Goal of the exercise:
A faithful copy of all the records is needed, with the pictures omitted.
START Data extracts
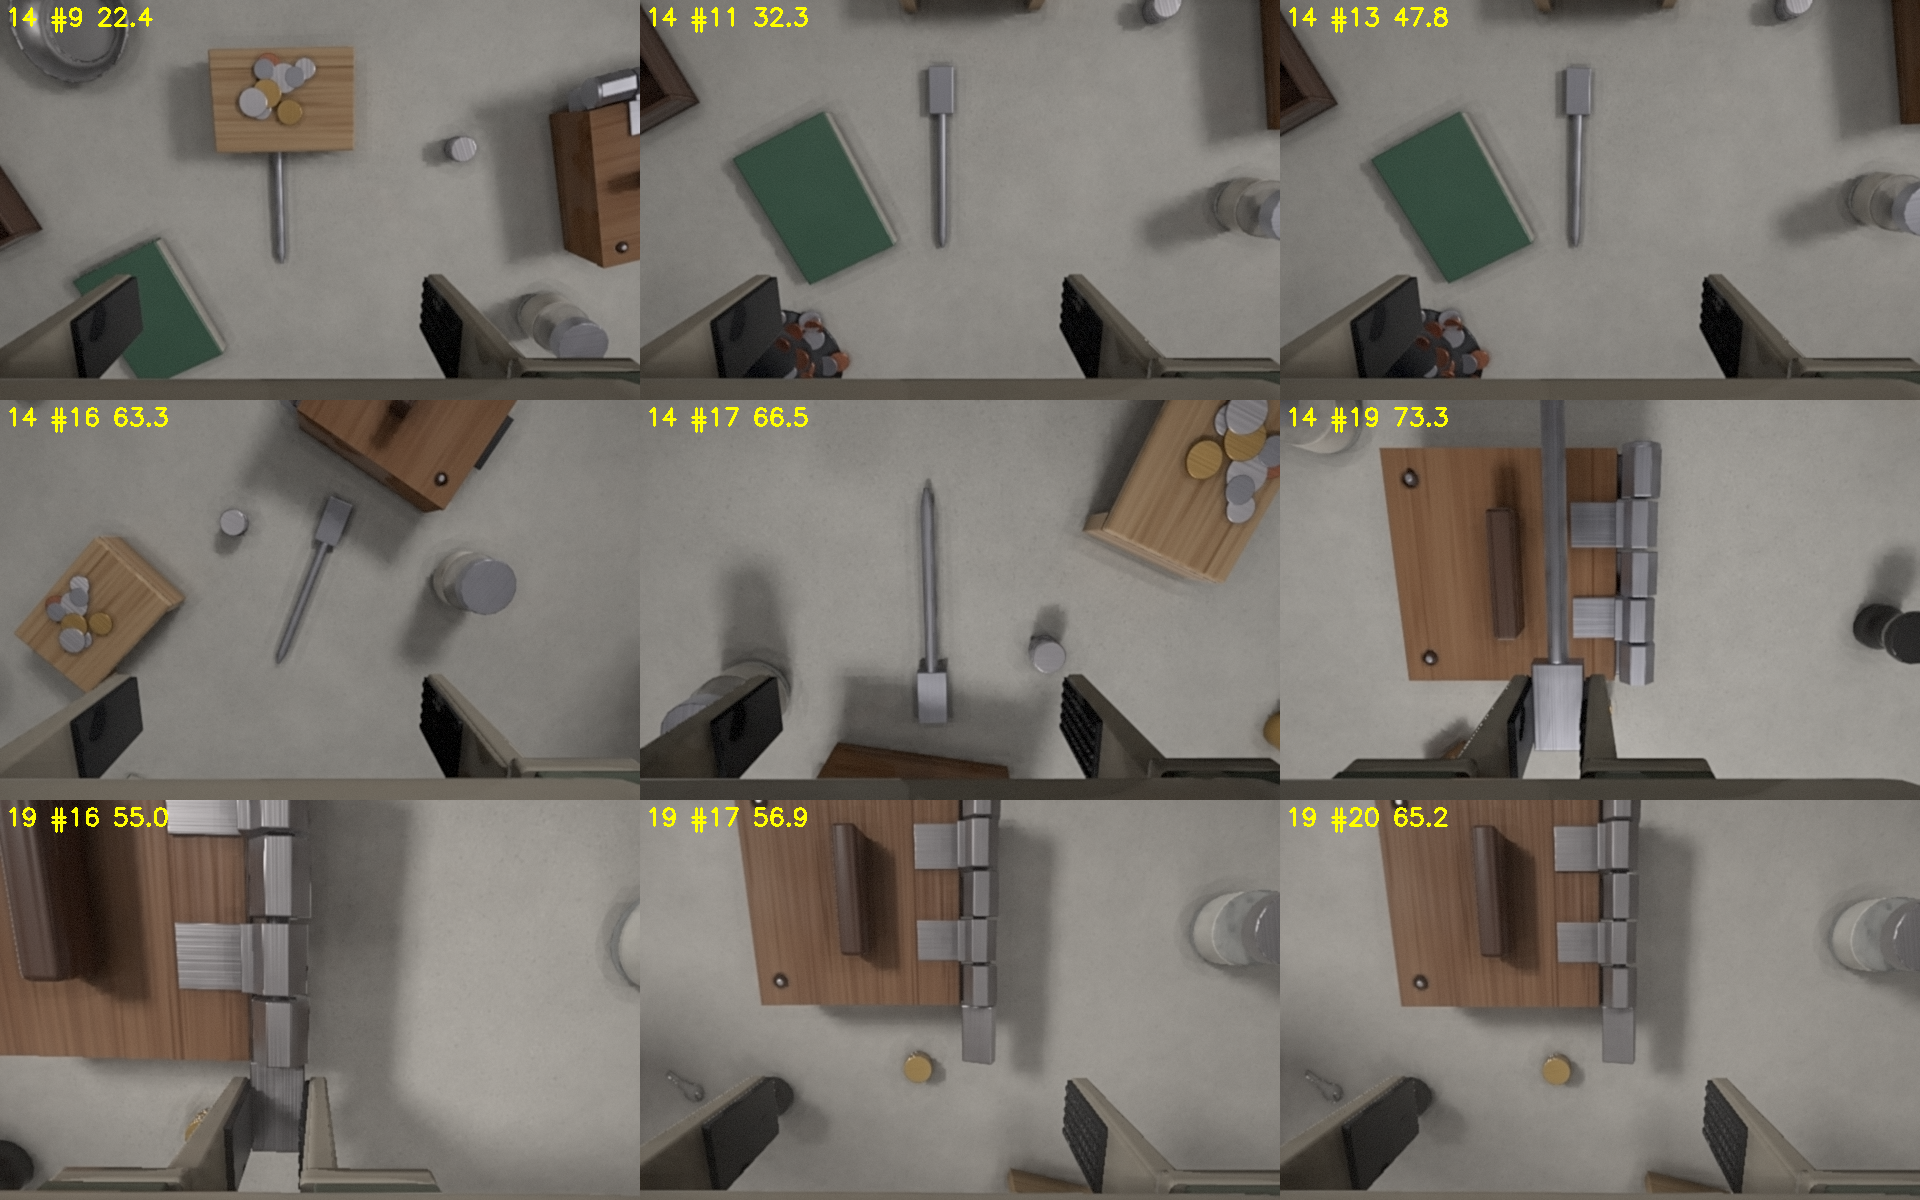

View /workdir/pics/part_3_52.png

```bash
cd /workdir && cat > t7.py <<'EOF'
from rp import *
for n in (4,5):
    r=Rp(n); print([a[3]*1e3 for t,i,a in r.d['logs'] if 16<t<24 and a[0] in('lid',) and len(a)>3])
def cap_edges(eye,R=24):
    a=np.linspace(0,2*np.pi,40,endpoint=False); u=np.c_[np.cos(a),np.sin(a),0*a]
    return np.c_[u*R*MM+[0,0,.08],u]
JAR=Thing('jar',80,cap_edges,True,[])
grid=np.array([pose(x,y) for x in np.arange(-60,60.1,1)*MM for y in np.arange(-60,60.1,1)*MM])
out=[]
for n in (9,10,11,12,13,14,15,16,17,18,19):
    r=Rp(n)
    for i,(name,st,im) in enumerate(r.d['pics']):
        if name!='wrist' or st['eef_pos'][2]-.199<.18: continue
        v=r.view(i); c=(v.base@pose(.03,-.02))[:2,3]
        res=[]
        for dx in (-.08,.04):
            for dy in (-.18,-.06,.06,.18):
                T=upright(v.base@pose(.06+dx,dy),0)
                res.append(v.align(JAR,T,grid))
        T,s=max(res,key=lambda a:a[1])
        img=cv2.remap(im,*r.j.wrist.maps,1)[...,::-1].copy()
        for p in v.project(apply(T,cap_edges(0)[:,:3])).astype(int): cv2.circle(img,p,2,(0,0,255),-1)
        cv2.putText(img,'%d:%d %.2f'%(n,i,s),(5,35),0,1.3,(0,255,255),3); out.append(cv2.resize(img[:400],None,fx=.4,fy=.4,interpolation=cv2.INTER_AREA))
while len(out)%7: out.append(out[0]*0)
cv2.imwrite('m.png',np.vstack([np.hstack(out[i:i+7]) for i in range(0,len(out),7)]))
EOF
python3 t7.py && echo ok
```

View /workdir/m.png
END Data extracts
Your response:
View /workdir/pics/part_3_52.png

```bash
cd /workdir && cat > t7.py <<'EOF'
from rp import *
for n in (4,5):
    r=Rp(n); print([a[3]*1e3 for t,i,a in r.d['logs'] if 16<t<24 and a[0] in('lid',) and len(a)>3])
def cap_edges(eye,R=24):
    a=np.linspace(0,2*np.pi,40,endpoint=False); u=np.c_[np.cos(a),np.sin(a),0*a]
    return np.c_[u*R*MM+[0,0,.08],u]
JAR=Thing('jar',80,cap_edges,True,[])
grid=np.array([pose(x,y) for x in np.arange(-60,60.1,1)*MM for y in np.arange(-60,60.1,1)*MM])
out=[]
for n in (9,10,11,12,13,14,15,16,17,18,19):
    r=Rp(n)
    for i,(name,st,im) in enumerate(r.d['pics']):
        if name!='wrist' or st['eef_pos'][2]-.199<.18: continue
        v=r.view(i); c=(v.base@pose(.03,-.02))[:2,3]
        res=[]
        for dx in (-.08,.04):
            for dy in (-.18,-.06,.06,.18):
                T=upright(v.base@pose(.06+dx,dy),0)
                res.append(v.align(JAR,T,grid))
        T,s=max(res,key=lambda a:a[1])
        img=cv2.remap(im,*r.j.wrist.maps,1)[...,::-1].copy()
        for p in v.project(apply(T,cap_edges(0)[:,:3])).astype(int): cv2.circle(img,p,2,(0,0,255),-1)
        cv2.putText(img,'%d:%d %.2f'%(n,i,s),(5,35),0,1.3,(0,255,255),3); out.append(cv2.resize(img[:400],None,fx=.4,fy=.4,interpolation=cv2.INTER_AREA))
while len(out)%7: out.append(out[0]*0)
cv2.imwrite('m.png',np.vstack([np.hstack(out[i:i+7]) for i in range(0,len(out),7)]))
EOF
python3 t7.py && echo ok
```

View /workdir/m.png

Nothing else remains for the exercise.